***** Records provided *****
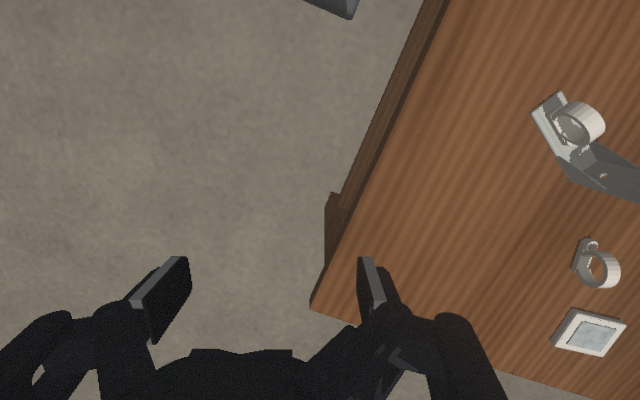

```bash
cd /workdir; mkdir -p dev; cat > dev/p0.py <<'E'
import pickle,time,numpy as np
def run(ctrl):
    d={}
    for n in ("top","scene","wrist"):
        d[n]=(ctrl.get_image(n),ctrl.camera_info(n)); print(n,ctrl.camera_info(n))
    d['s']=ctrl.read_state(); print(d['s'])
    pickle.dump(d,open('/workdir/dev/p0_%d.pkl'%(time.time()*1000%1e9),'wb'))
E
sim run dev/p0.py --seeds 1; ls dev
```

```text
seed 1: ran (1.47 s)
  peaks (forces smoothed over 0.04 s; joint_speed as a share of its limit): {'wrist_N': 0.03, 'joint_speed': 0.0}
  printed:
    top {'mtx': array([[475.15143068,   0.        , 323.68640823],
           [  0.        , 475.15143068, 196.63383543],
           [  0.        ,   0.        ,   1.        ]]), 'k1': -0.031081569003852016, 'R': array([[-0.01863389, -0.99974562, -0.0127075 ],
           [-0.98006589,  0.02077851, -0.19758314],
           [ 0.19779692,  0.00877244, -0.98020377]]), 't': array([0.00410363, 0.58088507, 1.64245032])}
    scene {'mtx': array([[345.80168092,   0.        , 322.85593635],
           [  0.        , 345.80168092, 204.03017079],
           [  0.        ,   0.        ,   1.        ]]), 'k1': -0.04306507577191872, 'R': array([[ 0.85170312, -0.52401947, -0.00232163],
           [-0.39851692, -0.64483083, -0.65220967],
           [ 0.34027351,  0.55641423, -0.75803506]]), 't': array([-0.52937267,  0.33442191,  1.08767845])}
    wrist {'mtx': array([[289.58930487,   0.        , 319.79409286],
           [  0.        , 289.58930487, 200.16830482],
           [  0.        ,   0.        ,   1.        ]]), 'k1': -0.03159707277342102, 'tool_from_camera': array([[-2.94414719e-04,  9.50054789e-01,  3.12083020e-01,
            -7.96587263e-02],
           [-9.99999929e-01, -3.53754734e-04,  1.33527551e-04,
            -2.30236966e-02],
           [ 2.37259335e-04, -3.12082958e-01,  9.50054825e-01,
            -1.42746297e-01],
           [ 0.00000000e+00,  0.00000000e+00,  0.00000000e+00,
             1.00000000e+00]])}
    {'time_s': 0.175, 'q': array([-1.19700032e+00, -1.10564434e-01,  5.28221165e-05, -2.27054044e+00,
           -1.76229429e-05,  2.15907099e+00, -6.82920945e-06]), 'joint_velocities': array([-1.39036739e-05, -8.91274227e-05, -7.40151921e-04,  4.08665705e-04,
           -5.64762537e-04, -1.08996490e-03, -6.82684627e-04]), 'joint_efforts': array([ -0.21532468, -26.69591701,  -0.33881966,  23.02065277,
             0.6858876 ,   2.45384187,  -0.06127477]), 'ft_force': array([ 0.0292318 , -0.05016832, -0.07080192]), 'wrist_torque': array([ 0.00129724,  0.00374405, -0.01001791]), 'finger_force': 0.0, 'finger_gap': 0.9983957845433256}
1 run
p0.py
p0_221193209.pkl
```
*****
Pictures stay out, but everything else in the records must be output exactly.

```bash
cd /workdir; mkdir -p dev; cat > dev/p0.py <<'E'
import pickle,time,numpy as np
def run(ctrl):
    d={}
    for n in ("top","scene","wrist"):
        d[n]=(ctrl.get_image(n),ctrl.camera_info(n)); print(n,ctrl.camera_info(n))
    d['s']=ctrl.read_state(); print(d['s'])
    pickle.dump(d,open('/workdir/dev/p0_%d.pkl'%(time.time()*1000%1e9),'wb'))
E
sim run dev/p0.py --seeds 1; ls dev
```

```text
seed 1: ran (1.47 s)
  peaks (forces smoothed over 0.04 s; joint_speed as a share of its limit): {'wrist_N': 0.03, 'joint_speed': 0.0}
  printed:
    top {'mtx': array([[475.15143068,   0.        , 323.68640823],
           [  0.        , 475.15143068, 196.63383543],
           [  0.        ,   0.        ,   1.        ]]), 'k1': -0.031081569003852016, 'R': array([[-0.01863389, -0.99974562, -0.0127075 ],
           [-0.98006589,  0.02077851, -0.19758314],
           [ 0.19779692,  0.00877244, -0.98020377]]), 't': array([0.00410363, 0.58088507, 1.64245032])}
    scene {'mtx': array([[345.80168092,   0.        , 322.85593635],
           [  0.        , 345.80168092, 204.03017079],
           [  0.        ,   0.        ,   1.        ]]), 'k1': -0.04306507577191872, 'R': array([[ 0.85170312, -0.52401947, -0.00232163],
           [-0.39851692, -0.64483083, -0.65220967],
           [ 0.34027351,  0.55641423, -0.75803506]]), 't': array([-0.52937267,  0.33442191,  1.08767845])}
    wrist {'mtx': array([[289.58930487,   0.        , 319.79409286],
           [  0.        , 289.58930487, 200.16830482],
           [  0.        ,   0.        ,   1.        ]]), 'k1': -0.03159707277342102, 'tool_from_camera': array([[-2.94414719e-04,  9.50054789e-01,  3.12083020e-01,
            -7.96587263e-02],
           [-9.99999929e-01, -3.53754734e-04,  1.33527551e-04,
            -2.30236966e-02],
           [ 2.37259335e-04, -3.12082958e-01,  9.50054825e-01,
            -1.42746297e-01],
           [ 0.00000000e+00,  0.00000000e+00,  0.00000000e+00,
             1.00000000e+00]])}
    {'time_s': 0.175, 'q': array([-1.19700032e+00, -1.10564434e-01,  5.28221165e-05, -2.27054044e+00,
           -1.76229429e-05,  2.15907099e+00, -6.82920945e-06]), 'joint_velocities': array([-1.39036739e-05, -8.91274227e-05, -7.40151921e-04,  4.08665705e-04,
           -5.64762537e-04, -1.08996490e-03, -6.82684627e-04]), 'joint_efforts': array([ -0.21532468, -26.69591701,  -0.33881966,  23.02065277,
             0.6858876 ,   2.45384187,  -0.06127477]), 'ft_force': array([ 0.0292318 , -0.05016832, -0.07080192]), 'wrist_torque': array([ 0.00129724,  0.00374405, -0.01001791]), 'finger_force': 0.0, 'finger_gap': 0.9983957845433256}
1 run
p0.py
p0_221193209.pkl
```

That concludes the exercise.